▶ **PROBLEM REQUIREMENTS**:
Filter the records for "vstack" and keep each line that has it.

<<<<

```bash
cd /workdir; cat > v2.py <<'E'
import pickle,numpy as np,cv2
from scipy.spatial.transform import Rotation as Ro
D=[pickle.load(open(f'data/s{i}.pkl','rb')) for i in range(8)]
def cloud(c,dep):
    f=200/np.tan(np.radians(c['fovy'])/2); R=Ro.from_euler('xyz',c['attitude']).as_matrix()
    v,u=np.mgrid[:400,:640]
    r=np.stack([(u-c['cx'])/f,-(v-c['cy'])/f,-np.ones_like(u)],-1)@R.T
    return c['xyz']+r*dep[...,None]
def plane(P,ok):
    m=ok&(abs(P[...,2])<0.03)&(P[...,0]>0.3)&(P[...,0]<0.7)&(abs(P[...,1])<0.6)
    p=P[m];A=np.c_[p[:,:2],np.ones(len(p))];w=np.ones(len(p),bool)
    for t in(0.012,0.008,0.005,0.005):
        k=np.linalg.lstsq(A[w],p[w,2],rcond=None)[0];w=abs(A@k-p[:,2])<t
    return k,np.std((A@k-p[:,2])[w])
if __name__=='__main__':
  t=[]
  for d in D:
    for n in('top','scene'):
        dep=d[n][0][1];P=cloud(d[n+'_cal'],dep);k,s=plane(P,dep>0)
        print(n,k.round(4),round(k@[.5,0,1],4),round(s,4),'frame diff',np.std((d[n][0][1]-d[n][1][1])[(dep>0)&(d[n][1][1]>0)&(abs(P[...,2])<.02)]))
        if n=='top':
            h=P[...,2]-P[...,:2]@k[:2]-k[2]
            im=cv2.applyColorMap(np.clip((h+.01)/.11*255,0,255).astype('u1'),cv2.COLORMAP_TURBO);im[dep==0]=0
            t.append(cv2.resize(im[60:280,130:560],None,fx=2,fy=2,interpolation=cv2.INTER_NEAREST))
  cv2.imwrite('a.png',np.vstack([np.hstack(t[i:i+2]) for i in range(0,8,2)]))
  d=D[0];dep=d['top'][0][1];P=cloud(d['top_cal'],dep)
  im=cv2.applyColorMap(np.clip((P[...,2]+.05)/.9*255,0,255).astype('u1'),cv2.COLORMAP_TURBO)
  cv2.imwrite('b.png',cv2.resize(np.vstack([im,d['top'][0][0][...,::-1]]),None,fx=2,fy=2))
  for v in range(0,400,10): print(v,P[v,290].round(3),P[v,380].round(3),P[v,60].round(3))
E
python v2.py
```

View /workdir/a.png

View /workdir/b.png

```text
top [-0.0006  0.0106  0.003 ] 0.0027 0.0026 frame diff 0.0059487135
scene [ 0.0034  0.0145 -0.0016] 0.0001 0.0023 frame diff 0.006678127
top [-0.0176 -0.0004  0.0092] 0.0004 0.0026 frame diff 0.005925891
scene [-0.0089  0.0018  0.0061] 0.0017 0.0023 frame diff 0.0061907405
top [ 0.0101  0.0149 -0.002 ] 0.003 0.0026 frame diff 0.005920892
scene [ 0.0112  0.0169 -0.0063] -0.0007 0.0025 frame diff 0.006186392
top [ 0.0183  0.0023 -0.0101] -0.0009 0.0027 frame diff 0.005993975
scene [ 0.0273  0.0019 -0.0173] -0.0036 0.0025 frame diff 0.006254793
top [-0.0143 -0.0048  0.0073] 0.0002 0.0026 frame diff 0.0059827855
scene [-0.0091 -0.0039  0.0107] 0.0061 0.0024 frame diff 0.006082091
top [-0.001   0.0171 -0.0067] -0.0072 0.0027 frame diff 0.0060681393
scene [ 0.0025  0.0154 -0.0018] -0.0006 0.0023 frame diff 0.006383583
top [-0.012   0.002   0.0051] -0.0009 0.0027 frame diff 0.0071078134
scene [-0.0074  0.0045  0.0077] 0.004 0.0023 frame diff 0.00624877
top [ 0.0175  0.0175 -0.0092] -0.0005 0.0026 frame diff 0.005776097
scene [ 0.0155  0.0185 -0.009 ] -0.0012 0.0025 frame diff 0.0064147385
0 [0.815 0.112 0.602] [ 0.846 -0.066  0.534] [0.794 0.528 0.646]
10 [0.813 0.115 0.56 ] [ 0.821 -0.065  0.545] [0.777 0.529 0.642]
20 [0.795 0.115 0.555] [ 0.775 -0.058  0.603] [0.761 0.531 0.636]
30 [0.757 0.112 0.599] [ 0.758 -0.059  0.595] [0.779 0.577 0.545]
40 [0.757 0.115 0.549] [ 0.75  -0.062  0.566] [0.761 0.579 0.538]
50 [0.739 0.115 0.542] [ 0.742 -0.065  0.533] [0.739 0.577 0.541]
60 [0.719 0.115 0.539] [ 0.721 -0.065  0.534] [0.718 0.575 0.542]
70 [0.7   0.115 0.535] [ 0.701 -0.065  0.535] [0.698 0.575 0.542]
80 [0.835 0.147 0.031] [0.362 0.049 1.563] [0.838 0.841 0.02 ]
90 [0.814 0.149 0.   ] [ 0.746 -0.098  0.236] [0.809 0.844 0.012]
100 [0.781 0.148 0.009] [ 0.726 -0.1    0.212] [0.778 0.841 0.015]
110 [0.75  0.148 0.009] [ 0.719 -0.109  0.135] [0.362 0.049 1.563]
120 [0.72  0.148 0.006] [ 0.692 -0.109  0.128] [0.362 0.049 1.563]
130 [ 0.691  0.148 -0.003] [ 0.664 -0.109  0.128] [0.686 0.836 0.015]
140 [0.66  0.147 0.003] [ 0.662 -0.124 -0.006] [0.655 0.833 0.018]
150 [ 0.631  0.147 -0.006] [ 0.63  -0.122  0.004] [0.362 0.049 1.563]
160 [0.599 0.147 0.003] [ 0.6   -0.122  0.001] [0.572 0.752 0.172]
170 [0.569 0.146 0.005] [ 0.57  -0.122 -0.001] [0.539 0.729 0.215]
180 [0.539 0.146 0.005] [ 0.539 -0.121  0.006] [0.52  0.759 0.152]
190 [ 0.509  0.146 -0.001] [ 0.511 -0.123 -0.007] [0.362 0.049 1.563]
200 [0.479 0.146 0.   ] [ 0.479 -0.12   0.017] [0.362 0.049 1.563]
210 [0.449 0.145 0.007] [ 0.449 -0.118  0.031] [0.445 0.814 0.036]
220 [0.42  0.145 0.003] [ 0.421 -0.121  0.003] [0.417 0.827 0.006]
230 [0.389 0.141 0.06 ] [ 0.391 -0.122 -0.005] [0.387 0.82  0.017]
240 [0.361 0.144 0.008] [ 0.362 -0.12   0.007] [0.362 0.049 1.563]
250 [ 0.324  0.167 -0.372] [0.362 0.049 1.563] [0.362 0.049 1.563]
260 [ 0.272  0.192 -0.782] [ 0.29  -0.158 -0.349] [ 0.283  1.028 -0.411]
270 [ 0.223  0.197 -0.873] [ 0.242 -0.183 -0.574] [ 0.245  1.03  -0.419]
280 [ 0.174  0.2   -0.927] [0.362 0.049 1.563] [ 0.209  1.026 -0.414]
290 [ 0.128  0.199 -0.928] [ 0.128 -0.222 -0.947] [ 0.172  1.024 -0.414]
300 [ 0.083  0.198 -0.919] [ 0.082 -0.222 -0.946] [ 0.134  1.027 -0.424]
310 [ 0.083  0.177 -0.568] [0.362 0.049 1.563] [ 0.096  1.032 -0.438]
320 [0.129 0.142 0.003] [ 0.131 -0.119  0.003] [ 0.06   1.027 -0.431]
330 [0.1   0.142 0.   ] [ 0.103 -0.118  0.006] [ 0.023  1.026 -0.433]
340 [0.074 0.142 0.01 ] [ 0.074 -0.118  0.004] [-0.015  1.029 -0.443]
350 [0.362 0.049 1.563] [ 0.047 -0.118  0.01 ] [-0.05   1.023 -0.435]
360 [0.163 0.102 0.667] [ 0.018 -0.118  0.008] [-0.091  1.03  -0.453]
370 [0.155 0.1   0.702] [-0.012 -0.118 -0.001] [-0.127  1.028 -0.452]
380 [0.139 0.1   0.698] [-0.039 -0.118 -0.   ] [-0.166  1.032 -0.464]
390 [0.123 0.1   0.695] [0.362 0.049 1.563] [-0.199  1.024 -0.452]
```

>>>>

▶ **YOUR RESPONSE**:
  cv2.imwrite('a.png',np.vstack([np.hstack(t[i:i+2]) for i in range(0,8,2)]))
  cv2.imwrite('b.png',cv2.resize(np.vstack([im,d['top'][0][0][...,::-1]]),None,fx=2,fy=2))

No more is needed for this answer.